That is quite odd. The only thing that comes to mind is to make sure that the image file is actually a .jpg. Lazy programs will try to render an image based primarily on its given extension, but smarter programs will read the binary header info and judge what type of image it is. Its possible that the image in question is not a .jpg, but it just has the .jpg extension. Thus ff is looking at the file header and seeing its not a .jpg and transcoding the file in realtime (and so you'll also get a .jpg file if you save it from within firefox), while ie may just be looking at the extension and judges that it is a .jpg and thus fails to render it. Hopefully that makes sense ;-)

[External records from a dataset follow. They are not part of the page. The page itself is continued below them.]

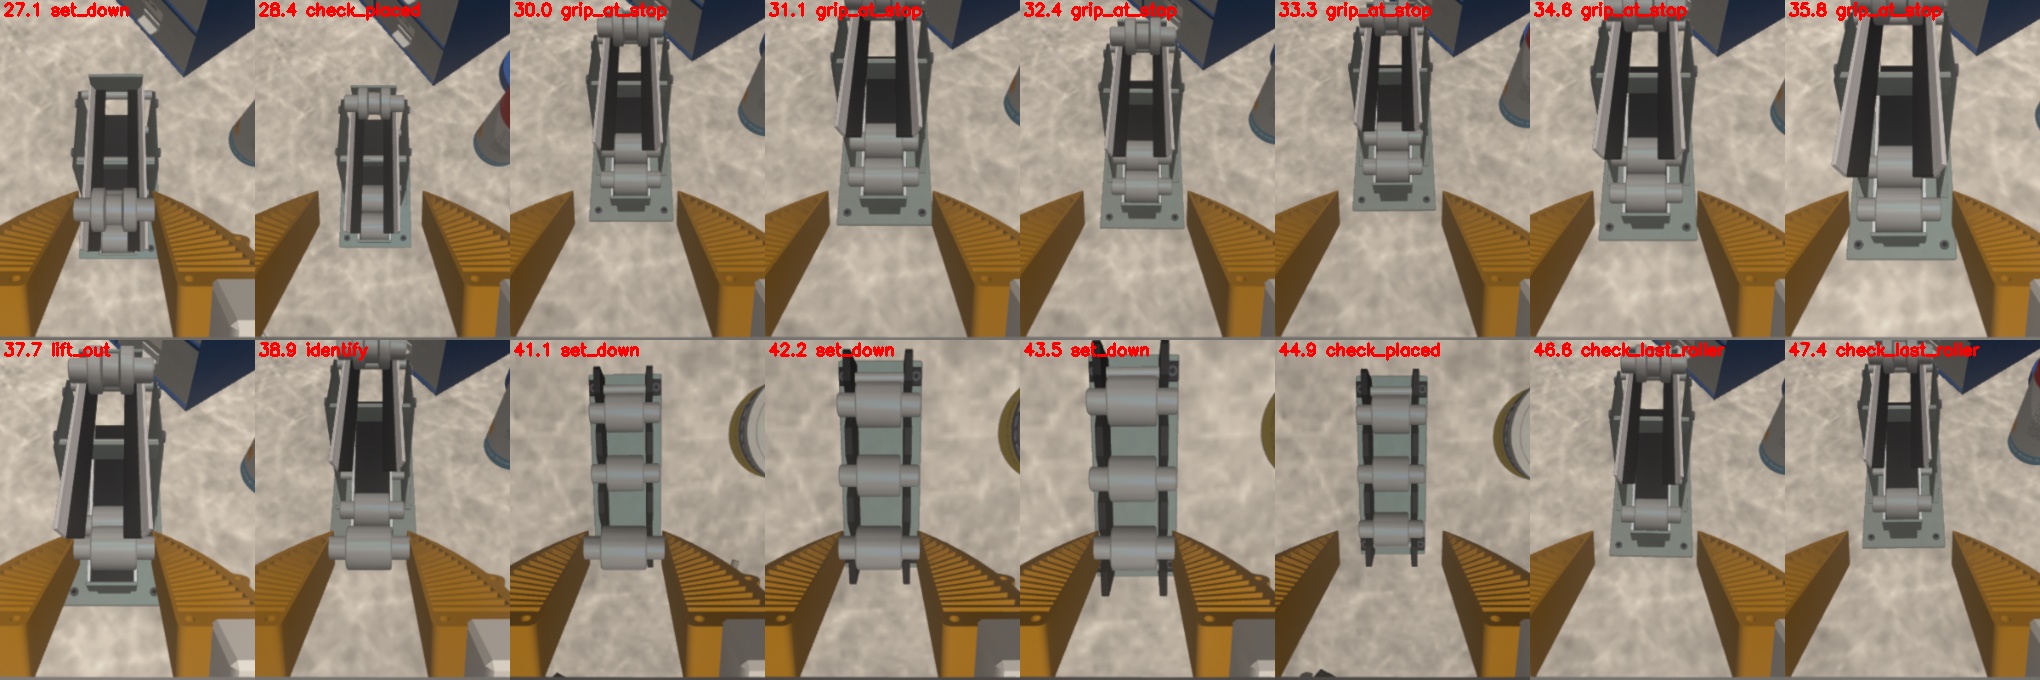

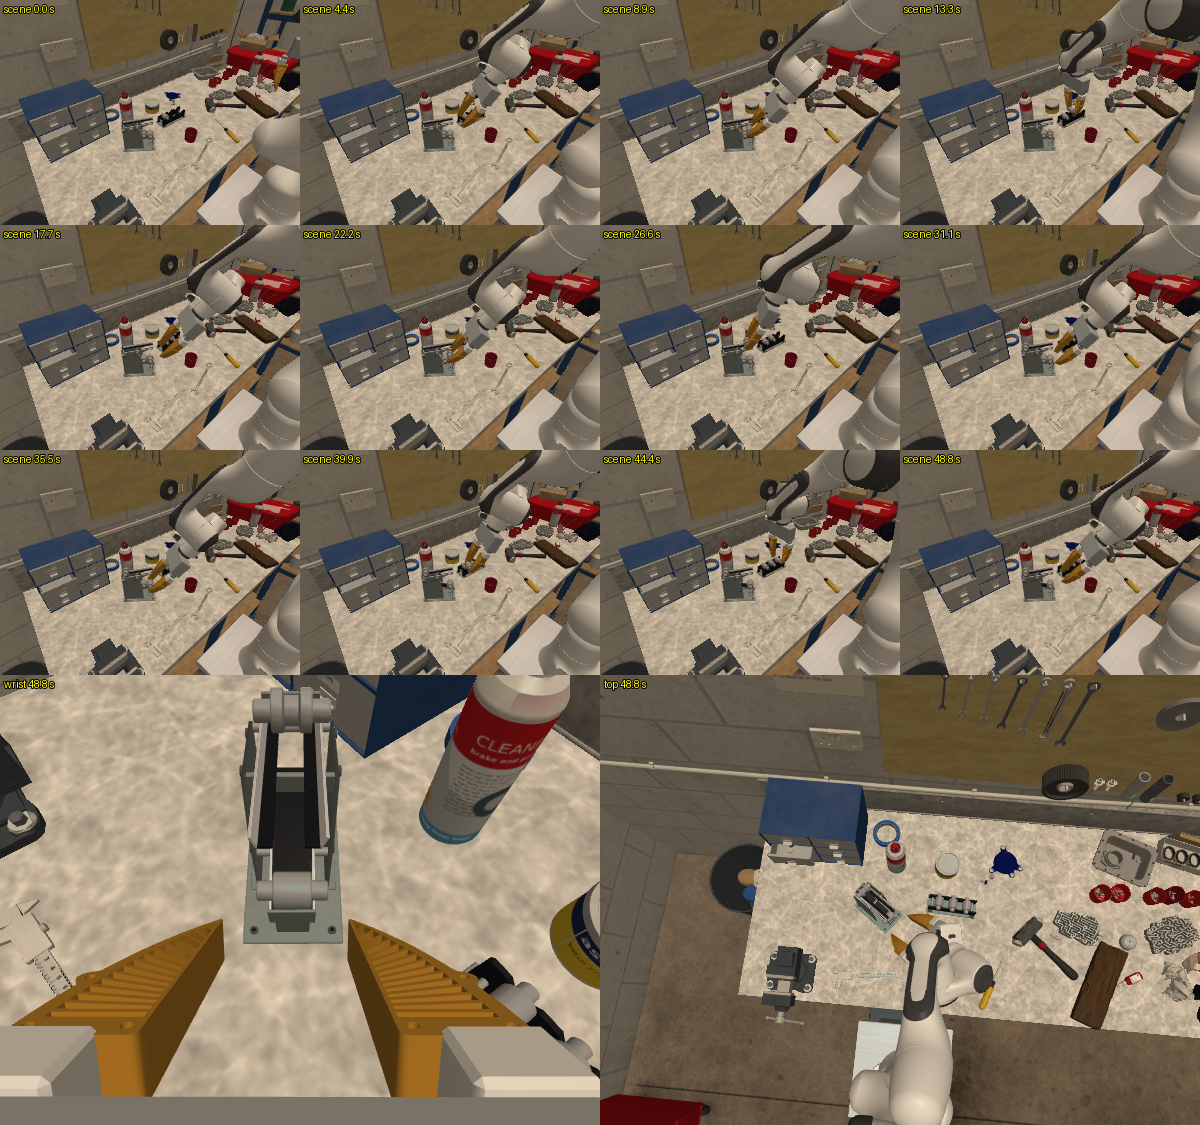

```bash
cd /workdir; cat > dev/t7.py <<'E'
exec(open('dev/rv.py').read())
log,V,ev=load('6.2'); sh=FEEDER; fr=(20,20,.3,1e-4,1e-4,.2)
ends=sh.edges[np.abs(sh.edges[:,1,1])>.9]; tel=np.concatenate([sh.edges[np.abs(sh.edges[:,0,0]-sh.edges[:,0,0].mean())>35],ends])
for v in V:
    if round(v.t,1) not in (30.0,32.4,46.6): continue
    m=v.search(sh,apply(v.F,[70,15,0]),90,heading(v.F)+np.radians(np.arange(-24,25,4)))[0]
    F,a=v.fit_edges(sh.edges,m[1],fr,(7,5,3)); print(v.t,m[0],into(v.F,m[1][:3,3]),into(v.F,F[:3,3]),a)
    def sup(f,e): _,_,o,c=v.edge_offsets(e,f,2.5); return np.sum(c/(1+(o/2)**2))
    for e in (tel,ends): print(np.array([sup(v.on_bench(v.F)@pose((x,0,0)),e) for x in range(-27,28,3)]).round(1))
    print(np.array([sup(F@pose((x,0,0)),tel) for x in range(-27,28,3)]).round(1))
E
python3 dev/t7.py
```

It renders without problems in Safari and Opera as well.
Looking at the image info in FF, FF says it is an image with type JPEG and mime type images/jpeg.
I suspect that there is something in the header info of the jpg that IE doesn't like as a result of how the image was originally created.. Opening the jpg in something like Photoshop and resaving it as a Photoshop generated jpg should fix any header problems.
I suspect that there is something in the header info of the jpg that IE doesn't like as a result of how the image was originally created.. Opening the jpg in something like Photoshop and resaving it as a Photoshop generated jpg should fix any header problems.
During loading the image into Photoshop Elements, it asks me to convert the image to a supported color mode: rgb, grey scale, index or bitmap.